Why Ray Dalio Is Worried We’re on a ‘Dangerous Journey’

According to the Bridgewater Associates founder, China’s rise and increasing income inequality point to concerns for the United States.

Ray Dalio (David Paul Morris/Bloomberg)

Ray Dalio

(David Paul Morris/Bloomberg)

Today’s market and political conditions mirror those of the late 1930s when World War II was beginning, according to Bridgewater founder Ray Dalio.

In his latest LinkedIn missive, Dalio laid out the similarities between today and the period ahead of World War II while weighing in on what he thinks President Donald Trump may do next when it comes to the China trade war.

According to Dalio, “three big forces” are now converging that haven’t since the late 1930s: rising wealth and political inequality, central banks’ limited ability to stimulate the economy, and a rising power – China – challenging the United States.
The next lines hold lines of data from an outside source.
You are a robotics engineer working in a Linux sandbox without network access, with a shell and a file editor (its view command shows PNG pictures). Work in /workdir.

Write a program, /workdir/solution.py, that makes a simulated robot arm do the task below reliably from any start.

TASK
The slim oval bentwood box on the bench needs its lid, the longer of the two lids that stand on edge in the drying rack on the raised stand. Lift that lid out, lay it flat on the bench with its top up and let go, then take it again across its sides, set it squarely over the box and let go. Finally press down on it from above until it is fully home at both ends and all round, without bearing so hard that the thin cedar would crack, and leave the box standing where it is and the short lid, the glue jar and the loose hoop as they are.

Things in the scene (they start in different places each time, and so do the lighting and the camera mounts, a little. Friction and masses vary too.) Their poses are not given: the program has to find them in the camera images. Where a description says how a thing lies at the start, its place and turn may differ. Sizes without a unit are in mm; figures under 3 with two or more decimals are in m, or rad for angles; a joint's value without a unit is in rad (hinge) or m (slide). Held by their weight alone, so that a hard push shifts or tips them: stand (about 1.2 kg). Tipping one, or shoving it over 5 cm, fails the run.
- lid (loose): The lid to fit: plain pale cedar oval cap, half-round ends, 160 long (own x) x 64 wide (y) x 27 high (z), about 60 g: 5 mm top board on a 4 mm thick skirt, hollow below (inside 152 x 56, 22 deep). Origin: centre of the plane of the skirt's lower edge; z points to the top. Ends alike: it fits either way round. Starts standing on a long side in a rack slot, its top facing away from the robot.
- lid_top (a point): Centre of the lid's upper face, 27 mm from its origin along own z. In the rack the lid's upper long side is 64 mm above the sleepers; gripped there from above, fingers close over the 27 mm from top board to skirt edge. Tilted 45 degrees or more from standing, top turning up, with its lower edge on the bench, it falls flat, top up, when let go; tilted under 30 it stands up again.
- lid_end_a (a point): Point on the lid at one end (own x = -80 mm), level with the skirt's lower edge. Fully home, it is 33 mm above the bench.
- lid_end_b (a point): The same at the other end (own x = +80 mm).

The wealth gap between the wealthy and the poor, and the political gap between populists on the right and on the left, are at their largest since the 1930s, according to Dalio. This has created an environment where increasing conflict has reduced the “respect for both law and the art of compromise by our political leaders,” and has increased the use of emergency powers by leaders like the U.S. president.

At the same time, central banks have a limited ability to shore up the economy in the event of a downturn. According to Dalio, the government could either substantially increase taxes on corporations and the wealthy, or the central bank could print money and buy debts that come from deficits.

This typically results in investor flight, followed by capital controls, according to Dalio. But if capital flows to China are restricted, it’s unclear what could happen next, he wrote.

This is all occurring as China and the United States are engaged in a trade war that, as Dalio noted, brings to mind the Smoot-Hawley Tariffs of 1930. Those tariffs, which were designed to protect American businesses and farmers during the Great Depression, backfired.

China’s growth has been exponential, yet quiet, Dalio notes. “Countries are increasingly having to choose whether they are aligned with the United States or China,” he wrote. “When presented with this choice, they typically answer it based on both economic and military calculations.”

According to Dalio, when pressed, folks generally choose China when they’re concerned about economic issues, and the United States when they’re dealing with military issues.

To cope with these market conditions, Dalio said the president could tap into his emergency powers to unilaterally cut off capital flows to China, freeze payments on debts owed to China, or inhibit non-American financial transactions with China through sanctions, among other things.

“Just the realization that these moves can be used has important implications for capital flows,” Dalio wrote.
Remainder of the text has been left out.